Стоило в дверях танцевальной залы мелькнуть тонкому силуэту прекрасной эльфийки в лилово-розовых, расшитых золотыми узорами шелках, дон Текило прервал «сбор пожертвований», стянул края мешка для подаяния, сунул его под рясу и, забыв обо всем на свете, бросился к ногам своей дамы. Госпожа Аниэль позволила благородному кабальеро поцеловать краешек своего платья, протянула руку, чтобы он запечатлел поцелуй и на запястье, раз так восхищается линиями ее рук, знаком велела подняться и следовать за ней. Куда? Да хоть на край света! Дон Текило поспешил, уже совершенно не обращая внимания на завистливые вздохи за своей спиной.
Они прошли мимо бурчащих о своем, о горнорудном, гномов. Мимо королевы Амалии в костюме эль-джаладской танцовщицы, обжимающейся в уголке с тем самым здоровяком, который безуспешно изображал оборотня. Мимо стражников с алебардами. Мимо дверей, распахивающихся в маленький, по-зимнему унылый внутренний дворик. Мимо деревьев, вдруг выросших от земли до неба, как по мановению волшебного посоха… Дон Текило забыл обо всем.
Он забыл о том, что уже давно не юн, что ему сорок три года, и большинство подвигов, совершенных им в бурные яркие дни, давно обратились в пепел и улетели с порывом зимнего ветра. Он забыл о том, как печалился о невозможности переброситься незначимыми, веселыми прибаутками, со своим сыном. Он забыл о сердце, угасшем после ухода любимой. Он забыл о том, что его жизнь давно потеряла смысл, да и вообще, имела ли когда-нибудь?
Все исчезло – неудачи и победы, проигрыши и изощренное шулерство, обман и полуправда. Есть только он, она и лунное серебро на водной глади, а всё остальное не более реально, чем ложь, призраки и удача.
Как передать, что чувствуешь, любя без оглядки? бросаясь, как в омут с головой, в нежное тепло открывающейся навстречу души? Как передать ощущение, что сердце сейчас выпрыгнет из груди… нет, оно уже выбралось из душной клетки одиночества и расправляет смятые крылья, решительно обрываясь в бесконечность, чтобы сгинуть в недолгом сводобном падении.
Но крылья чувствуют воздух, и падение превращается в полет.

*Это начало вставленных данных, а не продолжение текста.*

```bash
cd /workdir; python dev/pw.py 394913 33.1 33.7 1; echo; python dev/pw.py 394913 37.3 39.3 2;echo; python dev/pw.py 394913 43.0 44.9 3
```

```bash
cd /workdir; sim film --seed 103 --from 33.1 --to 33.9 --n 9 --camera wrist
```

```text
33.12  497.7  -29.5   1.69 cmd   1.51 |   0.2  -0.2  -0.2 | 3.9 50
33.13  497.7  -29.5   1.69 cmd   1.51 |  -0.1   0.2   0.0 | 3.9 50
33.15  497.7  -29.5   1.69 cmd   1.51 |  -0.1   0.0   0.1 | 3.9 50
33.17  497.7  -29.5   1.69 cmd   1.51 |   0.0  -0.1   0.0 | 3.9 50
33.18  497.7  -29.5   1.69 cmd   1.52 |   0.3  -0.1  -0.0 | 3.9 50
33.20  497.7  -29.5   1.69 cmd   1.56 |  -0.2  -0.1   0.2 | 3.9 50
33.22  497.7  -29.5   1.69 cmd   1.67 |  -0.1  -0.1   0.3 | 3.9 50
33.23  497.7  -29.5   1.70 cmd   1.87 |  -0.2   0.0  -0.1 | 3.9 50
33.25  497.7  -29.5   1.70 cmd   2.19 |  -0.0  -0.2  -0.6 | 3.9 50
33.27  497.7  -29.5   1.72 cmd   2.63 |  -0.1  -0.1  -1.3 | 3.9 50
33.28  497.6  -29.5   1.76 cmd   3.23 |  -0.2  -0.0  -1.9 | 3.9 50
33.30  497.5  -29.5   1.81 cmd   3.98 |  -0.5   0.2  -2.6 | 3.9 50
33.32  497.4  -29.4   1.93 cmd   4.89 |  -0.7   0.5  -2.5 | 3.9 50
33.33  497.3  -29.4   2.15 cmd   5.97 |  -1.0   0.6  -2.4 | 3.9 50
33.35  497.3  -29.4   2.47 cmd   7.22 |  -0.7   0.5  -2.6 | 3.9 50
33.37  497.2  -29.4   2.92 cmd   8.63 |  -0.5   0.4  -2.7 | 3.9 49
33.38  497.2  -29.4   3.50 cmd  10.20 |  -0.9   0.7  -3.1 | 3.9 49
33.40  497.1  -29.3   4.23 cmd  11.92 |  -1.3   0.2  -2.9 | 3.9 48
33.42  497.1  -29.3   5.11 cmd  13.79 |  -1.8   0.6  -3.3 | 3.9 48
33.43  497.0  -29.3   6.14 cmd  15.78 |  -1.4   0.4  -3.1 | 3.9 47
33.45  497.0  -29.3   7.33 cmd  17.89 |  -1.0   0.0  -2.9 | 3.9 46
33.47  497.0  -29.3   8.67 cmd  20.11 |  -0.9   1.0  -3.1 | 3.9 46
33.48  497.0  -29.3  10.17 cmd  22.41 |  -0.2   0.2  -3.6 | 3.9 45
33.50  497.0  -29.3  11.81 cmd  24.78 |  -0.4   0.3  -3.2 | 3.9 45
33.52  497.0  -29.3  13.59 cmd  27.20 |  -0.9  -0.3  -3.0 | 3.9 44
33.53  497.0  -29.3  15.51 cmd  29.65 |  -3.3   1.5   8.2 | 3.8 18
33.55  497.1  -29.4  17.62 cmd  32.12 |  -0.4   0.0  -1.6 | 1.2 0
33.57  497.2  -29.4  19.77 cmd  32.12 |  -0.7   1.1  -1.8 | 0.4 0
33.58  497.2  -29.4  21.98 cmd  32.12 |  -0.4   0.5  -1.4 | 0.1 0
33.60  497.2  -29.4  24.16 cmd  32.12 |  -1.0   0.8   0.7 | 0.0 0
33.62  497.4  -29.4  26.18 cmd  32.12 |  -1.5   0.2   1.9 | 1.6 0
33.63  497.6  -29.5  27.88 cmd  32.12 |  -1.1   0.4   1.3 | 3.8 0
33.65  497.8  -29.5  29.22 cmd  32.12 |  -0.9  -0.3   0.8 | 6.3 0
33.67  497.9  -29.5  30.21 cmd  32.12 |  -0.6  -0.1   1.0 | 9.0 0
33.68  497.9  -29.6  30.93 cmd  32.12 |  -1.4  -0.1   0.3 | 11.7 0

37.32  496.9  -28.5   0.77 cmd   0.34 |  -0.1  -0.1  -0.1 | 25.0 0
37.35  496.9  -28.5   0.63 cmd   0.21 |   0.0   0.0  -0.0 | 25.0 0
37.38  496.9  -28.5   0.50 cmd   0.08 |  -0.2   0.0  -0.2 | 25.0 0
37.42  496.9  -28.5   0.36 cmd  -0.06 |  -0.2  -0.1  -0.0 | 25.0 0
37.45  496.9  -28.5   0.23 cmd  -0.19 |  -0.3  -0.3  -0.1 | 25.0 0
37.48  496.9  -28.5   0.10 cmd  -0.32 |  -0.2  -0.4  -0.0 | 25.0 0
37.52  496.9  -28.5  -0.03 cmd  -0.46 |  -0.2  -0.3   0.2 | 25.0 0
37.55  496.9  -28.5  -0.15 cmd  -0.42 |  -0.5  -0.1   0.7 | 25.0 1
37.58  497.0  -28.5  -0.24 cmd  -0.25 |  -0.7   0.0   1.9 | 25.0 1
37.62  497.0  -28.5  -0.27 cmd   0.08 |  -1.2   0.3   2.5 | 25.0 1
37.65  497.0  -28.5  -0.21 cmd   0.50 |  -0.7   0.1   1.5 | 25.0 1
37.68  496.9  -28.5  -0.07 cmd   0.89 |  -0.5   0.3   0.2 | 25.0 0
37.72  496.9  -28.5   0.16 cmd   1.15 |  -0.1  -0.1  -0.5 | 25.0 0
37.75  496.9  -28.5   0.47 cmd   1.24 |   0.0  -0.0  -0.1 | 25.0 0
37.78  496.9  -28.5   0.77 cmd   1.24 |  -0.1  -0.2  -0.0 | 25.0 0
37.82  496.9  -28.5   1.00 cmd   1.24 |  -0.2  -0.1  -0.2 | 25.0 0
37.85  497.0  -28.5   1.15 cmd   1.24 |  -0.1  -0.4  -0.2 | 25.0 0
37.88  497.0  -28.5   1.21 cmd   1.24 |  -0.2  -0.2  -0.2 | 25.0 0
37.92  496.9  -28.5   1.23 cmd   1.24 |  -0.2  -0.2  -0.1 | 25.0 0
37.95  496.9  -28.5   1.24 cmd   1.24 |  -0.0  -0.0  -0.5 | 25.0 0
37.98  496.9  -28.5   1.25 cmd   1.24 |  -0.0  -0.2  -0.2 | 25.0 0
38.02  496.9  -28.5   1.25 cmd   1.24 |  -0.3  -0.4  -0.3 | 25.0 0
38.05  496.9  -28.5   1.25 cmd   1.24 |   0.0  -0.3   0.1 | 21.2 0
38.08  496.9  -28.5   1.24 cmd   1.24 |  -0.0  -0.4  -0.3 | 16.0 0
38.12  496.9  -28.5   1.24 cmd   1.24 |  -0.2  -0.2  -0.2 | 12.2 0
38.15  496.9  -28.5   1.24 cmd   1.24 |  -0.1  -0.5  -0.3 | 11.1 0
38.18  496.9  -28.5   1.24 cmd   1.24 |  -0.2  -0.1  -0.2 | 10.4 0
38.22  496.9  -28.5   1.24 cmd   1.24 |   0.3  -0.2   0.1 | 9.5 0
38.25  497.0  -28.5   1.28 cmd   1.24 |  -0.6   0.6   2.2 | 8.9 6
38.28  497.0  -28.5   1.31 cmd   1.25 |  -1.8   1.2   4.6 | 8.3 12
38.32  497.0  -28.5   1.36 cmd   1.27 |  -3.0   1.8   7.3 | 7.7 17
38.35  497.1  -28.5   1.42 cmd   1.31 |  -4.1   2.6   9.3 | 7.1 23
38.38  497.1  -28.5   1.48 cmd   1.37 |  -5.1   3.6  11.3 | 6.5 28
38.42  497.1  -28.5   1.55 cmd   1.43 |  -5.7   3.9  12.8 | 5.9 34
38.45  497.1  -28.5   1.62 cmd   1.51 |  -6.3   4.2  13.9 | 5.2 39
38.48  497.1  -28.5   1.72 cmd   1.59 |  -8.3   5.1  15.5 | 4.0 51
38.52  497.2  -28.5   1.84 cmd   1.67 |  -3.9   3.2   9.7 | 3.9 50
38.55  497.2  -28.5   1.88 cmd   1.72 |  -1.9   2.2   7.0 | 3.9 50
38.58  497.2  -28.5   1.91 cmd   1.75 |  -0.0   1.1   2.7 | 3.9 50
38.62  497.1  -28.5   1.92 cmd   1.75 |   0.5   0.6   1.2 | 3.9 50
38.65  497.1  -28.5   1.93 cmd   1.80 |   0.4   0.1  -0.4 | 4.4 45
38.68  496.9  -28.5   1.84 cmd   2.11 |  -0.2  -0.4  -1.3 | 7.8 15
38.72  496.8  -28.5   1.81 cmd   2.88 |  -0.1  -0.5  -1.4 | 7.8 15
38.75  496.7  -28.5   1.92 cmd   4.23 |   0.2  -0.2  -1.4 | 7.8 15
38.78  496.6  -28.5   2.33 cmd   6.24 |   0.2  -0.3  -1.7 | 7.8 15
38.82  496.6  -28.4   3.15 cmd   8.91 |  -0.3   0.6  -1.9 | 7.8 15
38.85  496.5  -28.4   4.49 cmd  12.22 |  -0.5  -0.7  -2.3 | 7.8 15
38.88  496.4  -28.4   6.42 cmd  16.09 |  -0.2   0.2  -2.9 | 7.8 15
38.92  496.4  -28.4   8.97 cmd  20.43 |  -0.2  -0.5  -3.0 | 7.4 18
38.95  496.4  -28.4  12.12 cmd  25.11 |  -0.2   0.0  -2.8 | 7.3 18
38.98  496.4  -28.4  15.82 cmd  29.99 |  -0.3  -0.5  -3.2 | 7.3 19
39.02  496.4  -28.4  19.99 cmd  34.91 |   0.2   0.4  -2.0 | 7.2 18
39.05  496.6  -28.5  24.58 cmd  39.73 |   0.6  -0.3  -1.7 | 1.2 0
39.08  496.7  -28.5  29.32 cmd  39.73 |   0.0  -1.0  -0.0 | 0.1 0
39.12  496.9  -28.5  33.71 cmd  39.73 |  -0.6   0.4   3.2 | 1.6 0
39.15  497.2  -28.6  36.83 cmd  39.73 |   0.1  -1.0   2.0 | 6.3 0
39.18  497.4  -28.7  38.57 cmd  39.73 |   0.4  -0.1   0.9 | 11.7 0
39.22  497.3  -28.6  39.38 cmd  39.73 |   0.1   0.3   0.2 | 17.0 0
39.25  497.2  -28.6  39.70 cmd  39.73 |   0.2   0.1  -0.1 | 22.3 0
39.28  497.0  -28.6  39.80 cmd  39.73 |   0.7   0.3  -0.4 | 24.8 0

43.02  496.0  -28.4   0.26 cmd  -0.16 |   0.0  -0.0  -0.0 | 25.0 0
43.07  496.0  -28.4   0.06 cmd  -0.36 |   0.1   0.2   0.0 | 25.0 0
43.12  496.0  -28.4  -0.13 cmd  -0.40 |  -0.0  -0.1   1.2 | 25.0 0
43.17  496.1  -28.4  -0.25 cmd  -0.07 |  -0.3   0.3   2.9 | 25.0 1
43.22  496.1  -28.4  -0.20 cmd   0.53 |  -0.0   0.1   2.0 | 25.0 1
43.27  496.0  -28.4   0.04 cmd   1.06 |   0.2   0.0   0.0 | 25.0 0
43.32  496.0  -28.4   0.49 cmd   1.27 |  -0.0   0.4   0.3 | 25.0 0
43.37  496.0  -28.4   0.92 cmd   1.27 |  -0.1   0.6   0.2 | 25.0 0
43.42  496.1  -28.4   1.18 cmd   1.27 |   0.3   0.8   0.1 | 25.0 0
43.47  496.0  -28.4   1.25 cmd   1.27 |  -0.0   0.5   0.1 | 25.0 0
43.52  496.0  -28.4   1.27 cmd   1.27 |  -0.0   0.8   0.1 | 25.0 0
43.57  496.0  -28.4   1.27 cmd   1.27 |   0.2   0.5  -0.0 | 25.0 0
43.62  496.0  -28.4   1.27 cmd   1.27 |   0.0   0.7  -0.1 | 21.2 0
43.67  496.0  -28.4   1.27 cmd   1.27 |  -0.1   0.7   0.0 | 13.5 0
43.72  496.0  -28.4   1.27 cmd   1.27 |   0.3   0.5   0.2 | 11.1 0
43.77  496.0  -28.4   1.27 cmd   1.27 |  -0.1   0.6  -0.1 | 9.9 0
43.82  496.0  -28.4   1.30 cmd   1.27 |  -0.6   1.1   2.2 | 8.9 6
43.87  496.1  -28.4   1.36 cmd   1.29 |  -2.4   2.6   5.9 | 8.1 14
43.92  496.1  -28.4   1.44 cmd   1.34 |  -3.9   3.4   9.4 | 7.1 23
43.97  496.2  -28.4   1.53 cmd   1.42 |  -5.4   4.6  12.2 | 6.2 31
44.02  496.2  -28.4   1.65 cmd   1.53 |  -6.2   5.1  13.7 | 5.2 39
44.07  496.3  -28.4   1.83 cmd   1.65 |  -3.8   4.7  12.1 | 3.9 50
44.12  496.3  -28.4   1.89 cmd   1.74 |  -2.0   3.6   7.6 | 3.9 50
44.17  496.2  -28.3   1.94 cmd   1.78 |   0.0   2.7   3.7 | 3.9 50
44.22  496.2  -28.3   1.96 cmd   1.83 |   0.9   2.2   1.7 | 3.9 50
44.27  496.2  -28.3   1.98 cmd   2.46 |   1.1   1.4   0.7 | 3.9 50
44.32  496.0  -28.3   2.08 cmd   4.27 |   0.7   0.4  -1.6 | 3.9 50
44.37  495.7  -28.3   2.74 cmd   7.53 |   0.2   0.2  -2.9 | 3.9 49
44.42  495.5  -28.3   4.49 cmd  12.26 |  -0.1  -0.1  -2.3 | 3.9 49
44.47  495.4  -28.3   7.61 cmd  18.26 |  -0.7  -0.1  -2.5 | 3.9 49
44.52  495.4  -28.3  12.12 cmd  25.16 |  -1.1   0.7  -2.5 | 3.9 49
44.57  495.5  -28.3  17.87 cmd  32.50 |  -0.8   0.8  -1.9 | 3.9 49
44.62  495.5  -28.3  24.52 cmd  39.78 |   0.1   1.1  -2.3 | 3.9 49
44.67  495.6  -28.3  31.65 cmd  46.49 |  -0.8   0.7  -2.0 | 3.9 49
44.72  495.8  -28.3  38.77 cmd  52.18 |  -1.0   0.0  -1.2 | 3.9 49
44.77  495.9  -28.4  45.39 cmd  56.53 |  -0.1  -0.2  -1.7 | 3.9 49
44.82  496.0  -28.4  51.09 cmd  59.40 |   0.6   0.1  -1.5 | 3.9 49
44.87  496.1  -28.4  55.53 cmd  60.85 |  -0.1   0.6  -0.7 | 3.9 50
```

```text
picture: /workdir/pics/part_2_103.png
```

Жаркий вздох, поцелуй, нежность и… нежность. Ты здесь, ты со мной, а все остальное лишь тлен. И звенит серебряная лютня, рассказывая о том, как тает лунный свет и ломает тонкий лёд бегущая вода.
Тихий шепот.
Бесконечность.
Ты.
Я.
И весь мир в придачу…
Спустя вечность и пару часов дон Текило вернулся. Аниэль была вынуждена ответить на настойчивое мерцание волшебного кристалла, из которого раздался недовольный, но от этого не менее музыкальный голос ее сородича. Эльфы о чем-то побеседовали, дон Текило сквозь полудрему приятной расслабленности разобрал слово «Пелаверино», после чего Аниэль нежно поцеловала кабальеро, пообещала, что вернется на бал, как только разберется с делами. Дальше – беззвучно материализовавшийся туман телепорта, и дон Текило снова в Анжери, в сияющем огнями здании магистрата.
Огни сияли немного не там, где дон Текило обнаружил себя – он оказался на балконе третьего этажа, а гости веселились на первом этаже и в саду с противоположной стороны здания.
Спускаться вниз по стене не хотелось, да и смысл… Вор, мурлыкая что-то счастливое, пошел по коридору, размышляя о том, что пережитое приключение, пожалуй, останется самым памятным и приятным в его жизни. Подумать только! В его-то годы, влюбиться как мальчишка, пытаться удивить прекрасную даму своим пылом… И ведь, что интересно, получилось! Не в смысле «пытаться», а в смысле «удивить»! Будет что вспомнить в старости!